This pastry is delicious but burns easily. Use it only for pies and tarts that require little or no baking after being filled, such as Lemon Meringue Pie and fresh fruit tarts. While it is possible to make this dough with butter only, a small amount of shortening makes it flakier without interfering with the buttery taste. Before beginning, please read About Flaky Pastry and Making Flaky Pastry Dough, or making dough in a food processor. If you need only a single pie or tart crust, decrease all ingredients by half or freeze half the dough for another pie.

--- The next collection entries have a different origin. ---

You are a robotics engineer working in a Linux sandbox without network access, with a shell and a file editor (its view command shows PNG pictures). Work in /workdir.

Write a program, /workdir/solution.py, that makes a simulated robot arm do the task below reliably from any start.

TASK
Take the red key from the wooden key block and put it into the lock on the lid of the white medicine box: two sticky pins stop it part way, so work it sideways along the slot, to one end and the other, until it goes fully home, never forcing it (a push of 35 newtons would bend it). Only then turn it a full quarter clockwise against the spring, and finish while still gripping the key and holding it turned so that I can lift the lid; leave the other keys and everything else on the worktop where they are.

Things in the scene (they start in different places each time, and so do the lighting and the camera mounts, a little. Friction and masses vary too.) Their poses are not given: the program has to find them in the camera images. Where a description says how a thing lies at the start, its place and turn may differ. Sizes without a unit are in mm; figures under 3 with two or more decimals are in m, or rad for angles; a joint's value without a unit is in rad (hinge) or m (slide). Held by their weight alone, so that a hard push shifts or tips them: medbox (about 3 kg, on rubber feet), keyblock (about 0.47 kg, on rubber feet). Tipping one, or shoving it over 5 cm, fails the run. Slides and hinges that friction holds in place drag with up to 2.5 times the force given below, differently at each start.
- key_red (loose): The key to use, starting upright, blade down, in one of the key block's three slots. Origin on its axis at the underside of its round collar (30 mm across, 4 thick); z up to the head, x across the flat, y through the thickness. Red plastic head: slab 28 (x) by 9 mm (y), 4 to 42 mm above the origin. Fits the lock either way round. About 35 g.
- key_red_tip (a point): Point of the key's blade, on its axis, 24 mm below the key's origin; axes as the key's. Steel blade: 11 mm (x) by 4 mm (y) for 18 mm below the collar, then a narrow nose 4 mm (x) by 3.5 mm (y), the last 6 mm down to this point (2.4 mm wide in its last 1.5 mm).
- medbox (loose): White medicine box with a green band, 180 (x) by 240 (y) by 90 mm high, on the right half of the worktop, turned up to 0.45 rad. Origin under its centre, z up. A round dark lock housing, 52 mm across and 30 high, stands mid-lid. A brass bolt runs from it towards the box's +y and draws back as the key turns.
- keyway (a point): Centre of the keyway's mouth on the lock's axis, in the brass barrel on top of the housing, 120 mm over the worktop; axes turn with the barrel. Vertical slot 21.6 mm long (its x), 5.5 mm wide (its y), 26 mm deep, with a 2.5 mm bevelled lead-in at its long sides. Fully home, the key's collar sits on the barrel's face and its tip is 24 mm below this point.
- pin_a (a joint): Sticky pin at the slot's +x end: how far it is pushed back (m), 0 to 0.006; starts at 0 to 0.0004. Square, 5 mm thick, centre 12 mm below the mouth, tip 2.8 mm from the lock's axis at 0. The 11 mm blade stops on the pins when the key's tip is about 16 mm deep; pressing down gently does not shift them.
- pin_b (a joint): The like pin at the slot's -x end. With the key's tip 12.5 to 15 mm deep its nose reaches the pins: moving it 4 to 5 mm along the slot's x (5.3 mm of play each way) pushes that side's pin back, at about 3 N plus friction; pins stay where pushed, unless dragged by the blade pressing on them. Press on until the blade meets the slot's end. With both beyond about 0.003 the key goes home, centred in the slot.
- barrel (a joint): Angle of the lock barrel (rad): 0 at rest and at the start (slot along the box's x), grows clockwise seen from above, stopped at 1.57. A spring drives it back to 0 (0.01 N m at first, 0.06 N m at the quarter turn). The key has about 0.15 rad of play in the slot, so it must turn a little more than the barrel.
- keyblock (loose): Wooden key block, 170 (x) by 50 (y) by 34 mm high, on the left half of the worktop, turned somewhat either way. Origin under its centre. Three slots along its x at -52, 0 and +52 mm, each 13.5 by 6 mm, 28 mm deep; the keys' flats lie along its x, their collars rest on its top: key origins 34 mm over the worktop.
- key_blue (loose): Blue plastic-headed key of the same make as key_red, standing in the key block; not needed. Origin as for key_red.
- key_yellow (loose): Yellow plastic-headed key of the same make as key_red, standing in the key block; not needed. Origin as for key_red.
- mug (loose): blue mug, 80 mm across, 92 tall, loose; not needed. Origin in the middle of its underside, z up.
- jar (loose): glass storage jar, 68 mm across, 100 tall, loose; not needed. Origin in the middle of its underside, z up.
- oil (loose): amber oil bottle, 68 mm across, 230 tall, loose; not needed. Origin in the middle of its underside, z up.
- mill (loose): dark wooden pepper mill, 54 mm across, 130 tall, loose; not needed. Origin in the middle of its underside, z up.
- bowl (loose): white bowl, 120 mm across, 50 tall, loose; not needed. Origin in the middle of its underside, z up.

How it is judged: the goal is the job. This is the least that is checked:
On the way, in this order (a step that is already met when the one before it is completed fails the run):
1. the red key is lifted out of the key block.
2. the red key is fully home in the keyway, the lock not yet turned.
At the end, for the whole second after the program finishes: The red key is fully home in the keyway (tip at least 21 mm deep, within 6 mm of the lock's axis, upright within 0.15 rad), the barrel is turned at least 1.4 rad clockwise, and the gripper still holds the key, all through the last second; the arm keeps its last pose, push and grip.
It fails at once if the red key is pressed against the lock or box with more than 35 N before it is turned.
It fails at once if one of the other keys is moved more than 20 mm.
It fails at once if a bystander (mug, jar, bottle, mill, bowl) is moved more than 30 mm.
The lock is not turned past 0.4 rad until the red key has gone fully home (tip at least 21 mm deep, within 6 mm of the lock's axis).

Using a rubber spatula, thoroughly mix in a large bowl:
2 1/2 cups all-purpose flour
3/4 cup powdered sugar
1 teaspoon salt
Working quickly to prevent softening, cut into 1/4-inch pieces:
1/2 pound cold unsalted butter
Add the butter to the dry ingredients. Using a pastry blender or two knives, chop the butter into pea-sized pieces. Add:
1/4 cup solid vegetable shortening
With a few quick swipes of the pastry blender, cut the shortening into large chunks and distribute throughout the bowl. Continue to chop with the pastry blender until the mixture resembles coarse crumbs with some pea-sized pieces. Do not let the mixture soften and begin to clump; it must remain dry and powdery. Drizzle over the flour and fat mixture:
1/3 cup plus 1 tablespoon ice water
Cut with the blade side of the rubber spatula until the mixture looks evenly moistened and begins to form small balls. Press down on the dough with the flat side of the spatula. If the balls of dough stick together, you have added enough water; if they do not, drizzle over the top:
1 to 2 tablespoons ice water
Cut in the water, then press with your hands until the dough coheres. The dough should look rough, not smooth. Divide the dough in half, press each half into a round flat disk, and wrap tightly in plastic. Refrigerate for at least 30 minutes, preferably for several hours, or for up to 2 days before rolling. The dough can also be wrapped airtight and frozen for up to 6 months; thaw completely before rolling.